- Digital cover

EP by Le Sserafim
- Released: May 2, 2022
- Recorded: 2022
- Studio: Hybe Studio (Yongsan, Seoul)
- Genre: Alternative pop; disco-funk; R&B;
- Length: 14:12
- Language: Korean
- Label: Source; YG Plus;
- Producer: "Hitman" Bang; 13;

Le Sserafim chronology
|  | Fearless (2022) | Antifragile (2022) |

Singles from Fearless
- "Fearless" Released: May 2, 2022;

= Fearless (Le Sserafim EP) =

Fearless is the debut extended play by South Korean girl group Le Sserafim. It was released by Source Music on May 2, 2022, and contains five tracks, including the lead single of the same name. Fearless is the group's only release to include Kim Ga-ram, who was removed from the lineup on July 20, 2022.

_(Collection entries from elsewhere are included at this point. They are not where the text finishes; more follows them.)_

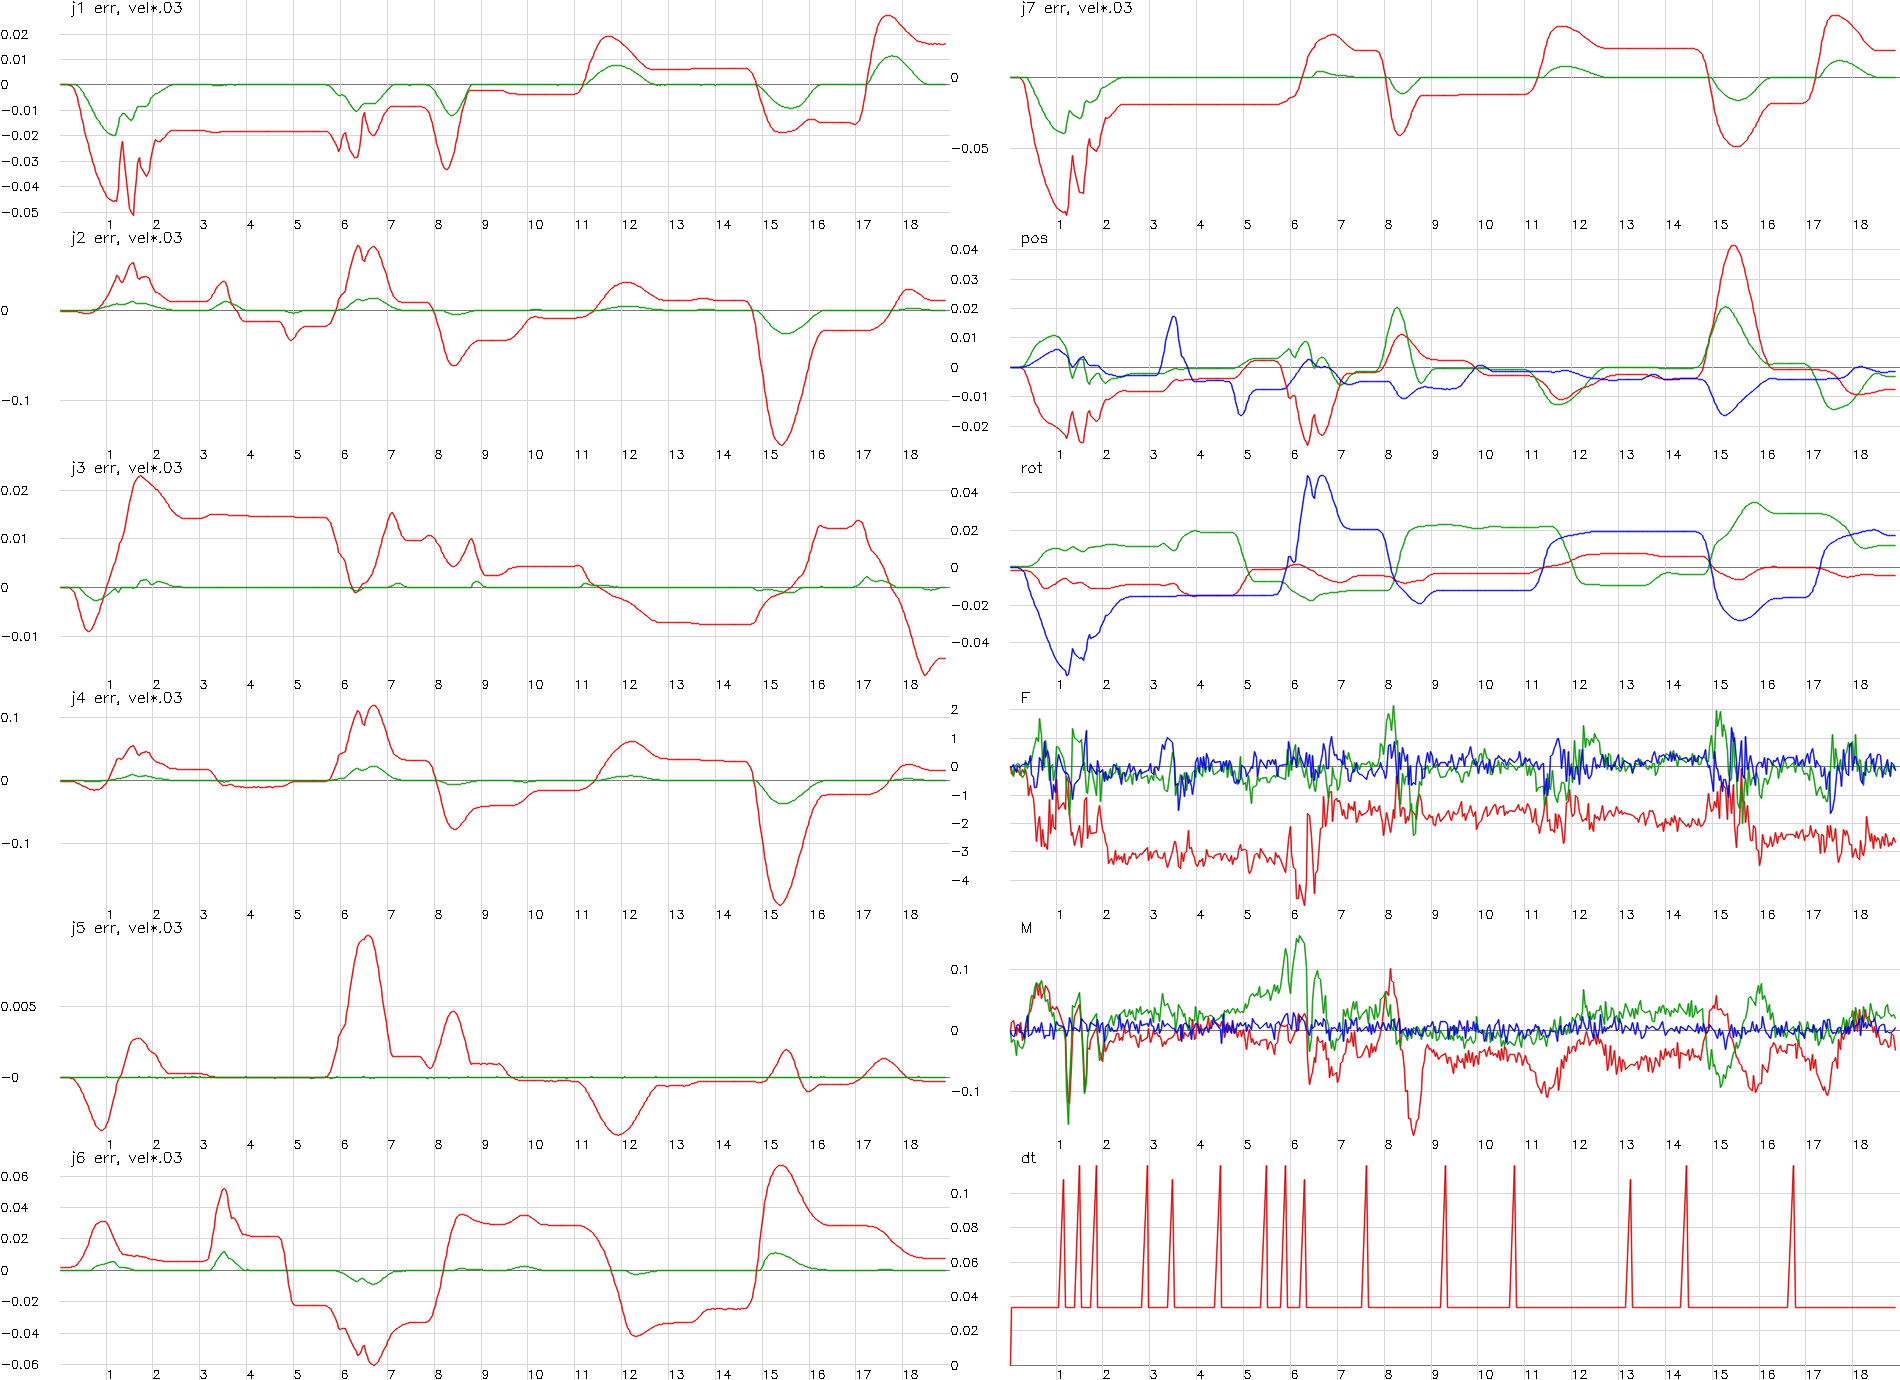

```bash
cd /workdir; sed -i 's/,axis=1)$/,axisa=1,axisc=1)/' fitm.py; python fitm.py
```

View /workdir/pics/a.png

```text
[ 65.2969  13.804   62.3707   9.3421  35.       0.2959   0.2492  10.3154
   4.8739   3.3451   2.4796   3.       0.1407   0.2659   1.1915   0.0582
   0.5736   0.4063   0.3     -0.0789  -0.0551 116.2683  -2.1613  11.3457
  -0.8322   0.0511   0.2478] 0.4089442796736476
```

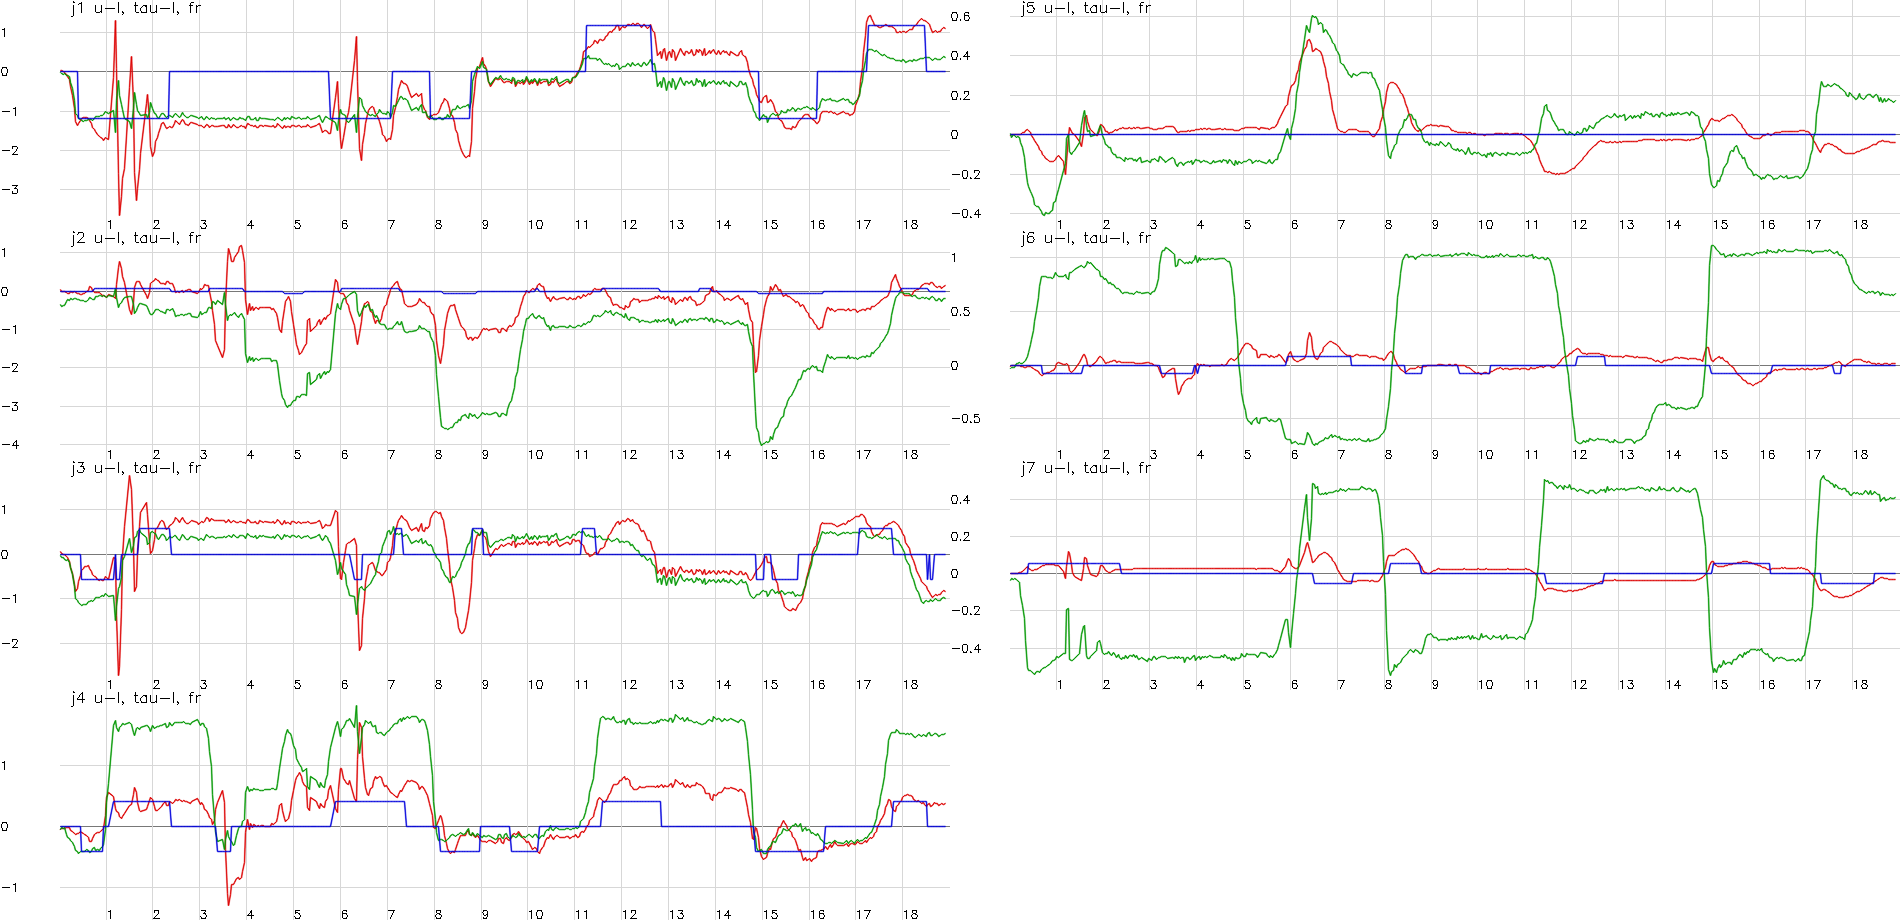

The album debuted at number two on the Gaon Album Chart and was certified double platinum by the Korea Music Content Association (KMCA) for selling 500,000 units.

Professional ratings
Review scores
| Source | Rating |
| IZM | Star |
| NME | Star |

==Background and release==
On March 14, 2022, Source Music announced it would be debuting a new girl group in collaboration with Hybe Corporation. One week later, Hybe Corporation announced the group would be debuting in May. On April 13, it was announced the group would release their debut extended play Fearless on May 2. On April 25, the track list was released, with "Fearless" announced as the lead single. Two days later, the highlight medley video was released. Music video teasers for the lead single were released on April 29 and May 1, respectively.

==Composition==
Fearless consists of five tracks and incorporates various genres of alternative pop, disco-funk, and R&B. The opening track, "The World is My Oyster", is characterized by "a strong rhythm and a psychedelic mood that [is] reminiscent of the runway of a fashion show". The lead single "Fearless" is a funk and alternative pop song with lyrics about "moving forward without being shaken by the past". The third track "Blue Flame" is a disco-punk song with "a sophisticated melody and mysterious atmosphere". The fourth track "The Great Mermaid" was described as a retelling of The Little Mermaid fairytale "from the perspective of Le Sserafim". The final track "Sour Grapes" was "inspired by Aesop's The Fox and the Grapes" fable and features lyrics detailing "[the] psychology of pure curiosity about love and the selfish side of valuing oneself more".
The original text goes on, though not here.